Зловещая ирония судьбы заключалась еще и в том, что Вера Ильинична была уверена, что ее муж – глубоко порядочный человек. Он никогда не изменит жене, он никогда не уйдет от нее, ведь бросить женщину – это непорядочный поступок. А, значит, с ним можно поступать, как угодно – унижать, оскорблять, доводить до гипертонических кризов и сердечных приступов, лишать сна, изменять ему, обворовывать его…
А что? Ты ведь порядочный, высоконравственный человек, тебя совесть не мучает, ты правильный. Вот и плати за свою правильность, чтоб ты сдох! Это вы, порядочные да правильные, придумали совесть, а теперь нам, непорядочным, надо из-за вас мучиться? Хренушки!

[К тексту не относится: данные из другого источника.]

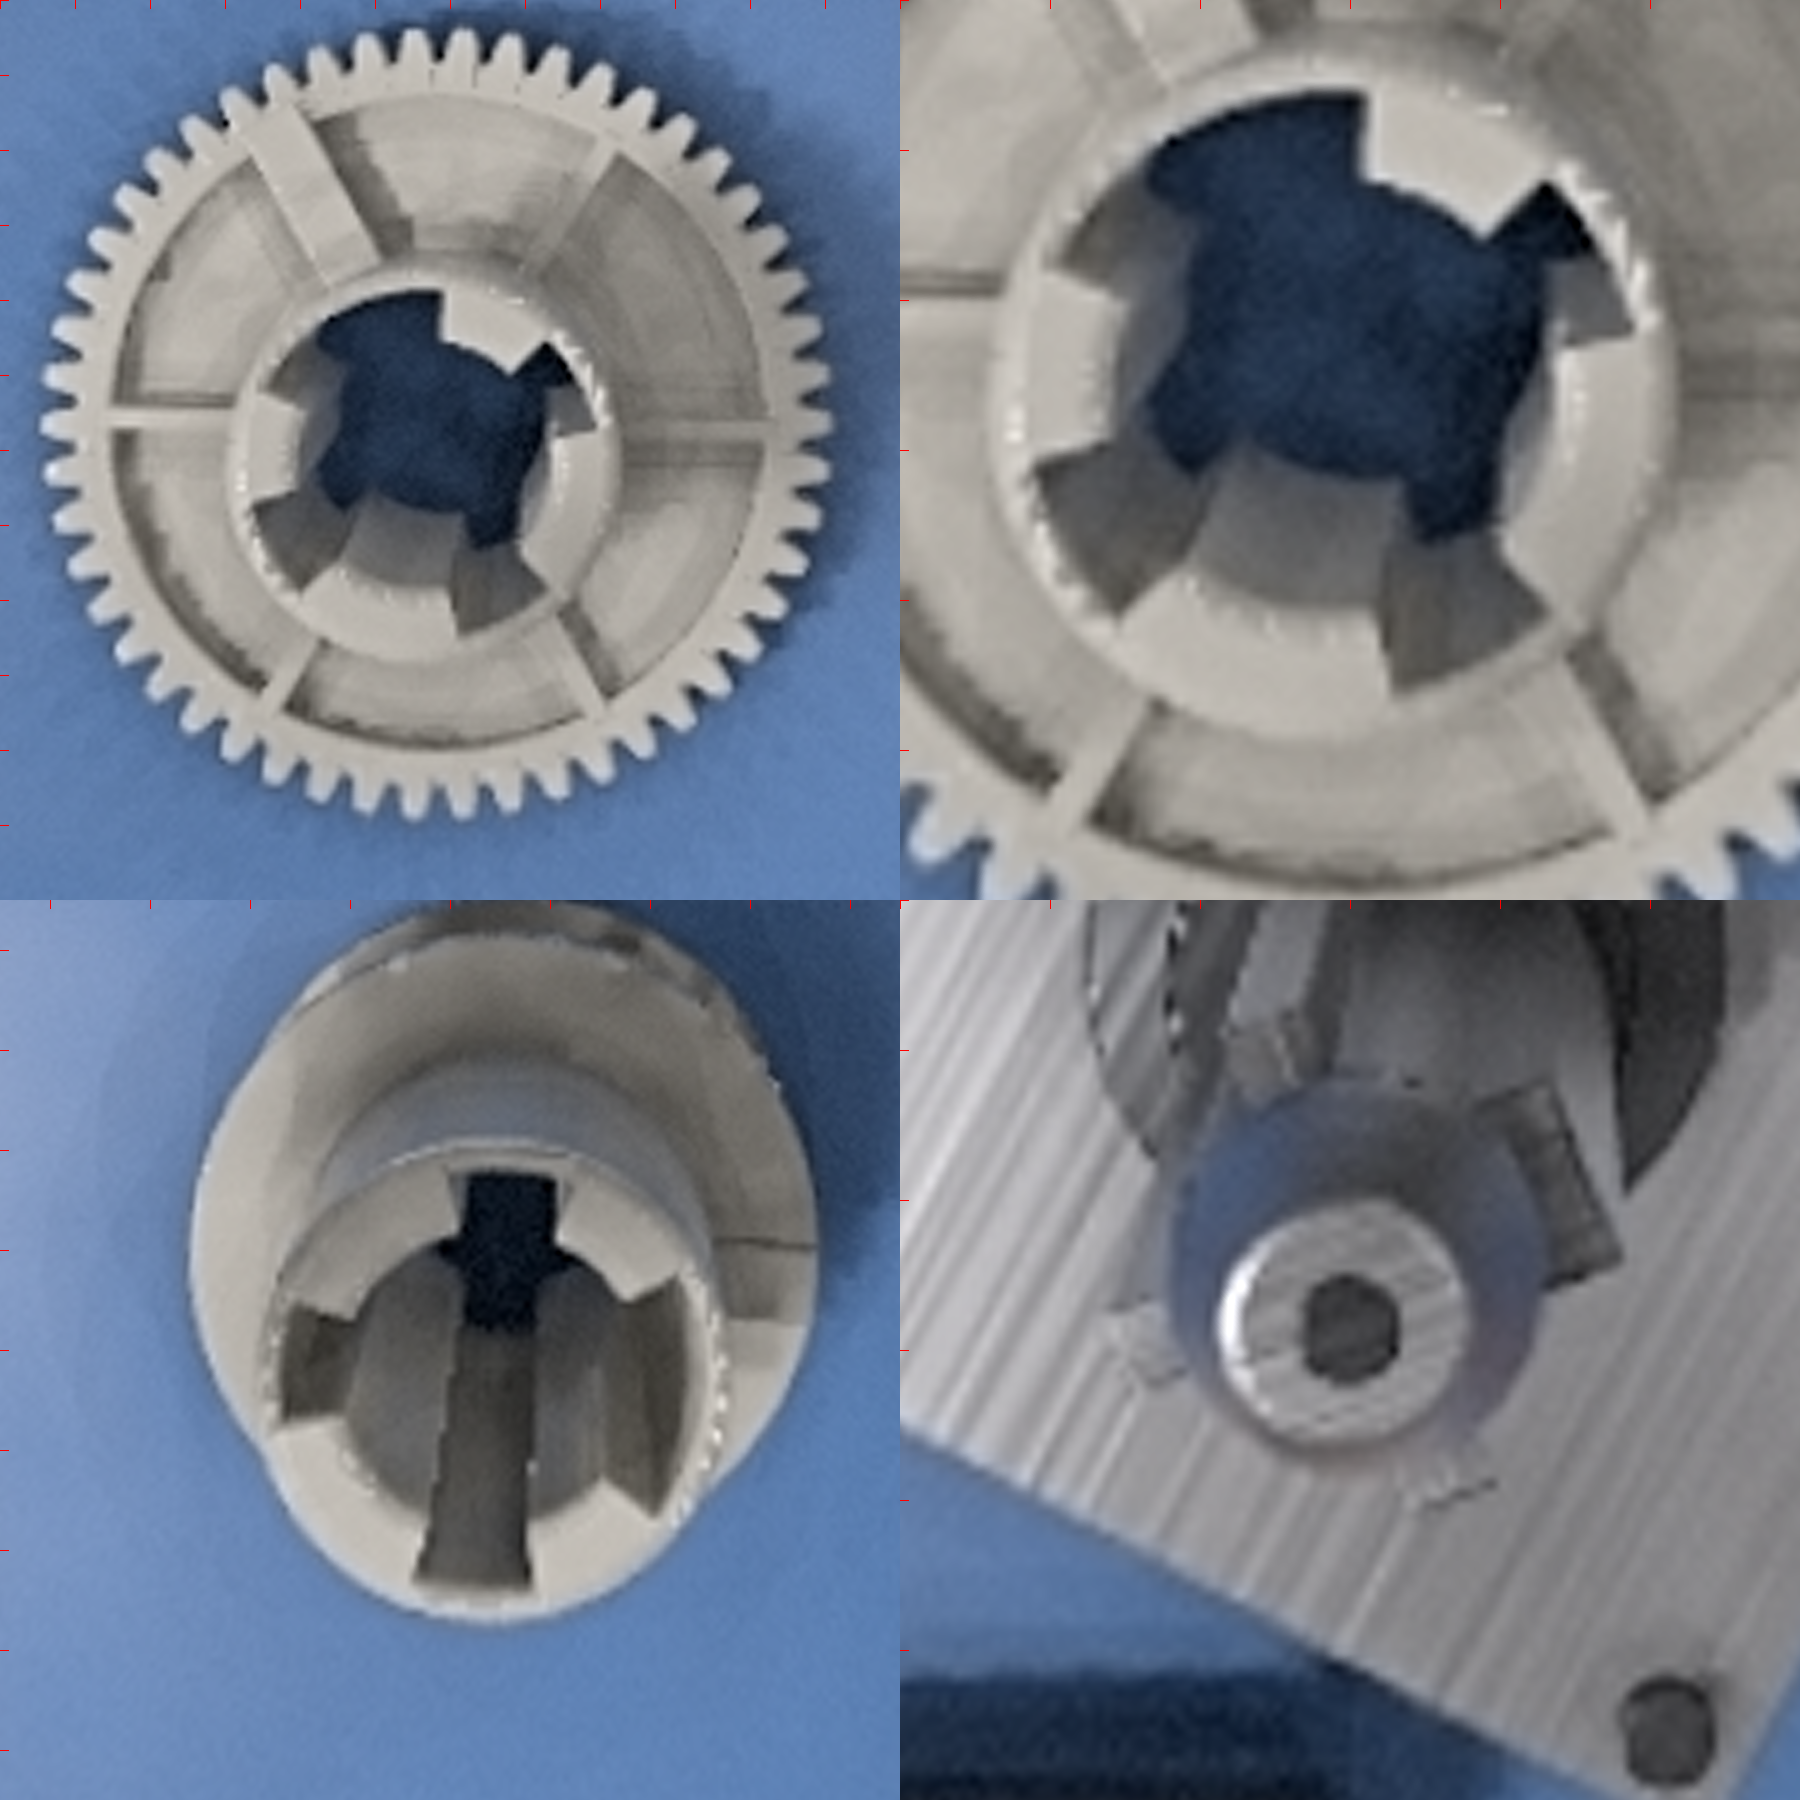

Всякий раз, когда в Вере Ильиничне слабеньким голоском заговаривало чувство вины, она приходила в дикую ярость и исступление. Да с какой стати ей в чем-то раскаиваться? Она права по определению, по половому признаку! Надо срочно доказать самой себе, что муж – ужасен. А для этого необходимо вынудить его хоть на какой-то неприятный жест, недовольное слово. Спровоцировать конфликт…
Глава двадцать шестая
Вдова Ардашкина подошла к окну своей дачи со стаканом неразбавленной текилы. Ишь, суетятся, шерлоки холмсы и докторы ватсоны… Суетись не суетись, а законы жизни не переделаешь. Вон Елена-святоша, и в церковь-то втайне от мужа ходила, и перед иконами дома молилась (старухе иной раз это было видно сквозь шторы), и мужиков-то к себе не водила… А все один конец: как только надумала вильнуть хвостом, так и смерть – тут как тут. Умерла-то изменницей! Да еще и мужа с собой прихватила. Эх, Марат, уж как ты, бедный, вкалывал день и ночь, баловал эту стерву…
А она даже и ребеночка-то родить не сумела, пустоцвет раскрашенный. Вот оно как бывает. А у нее, Веры Ардашкиной, сыночек был… Вера Ильинична одним духом опрокинула винный стаканчик текилы и зажмурилась.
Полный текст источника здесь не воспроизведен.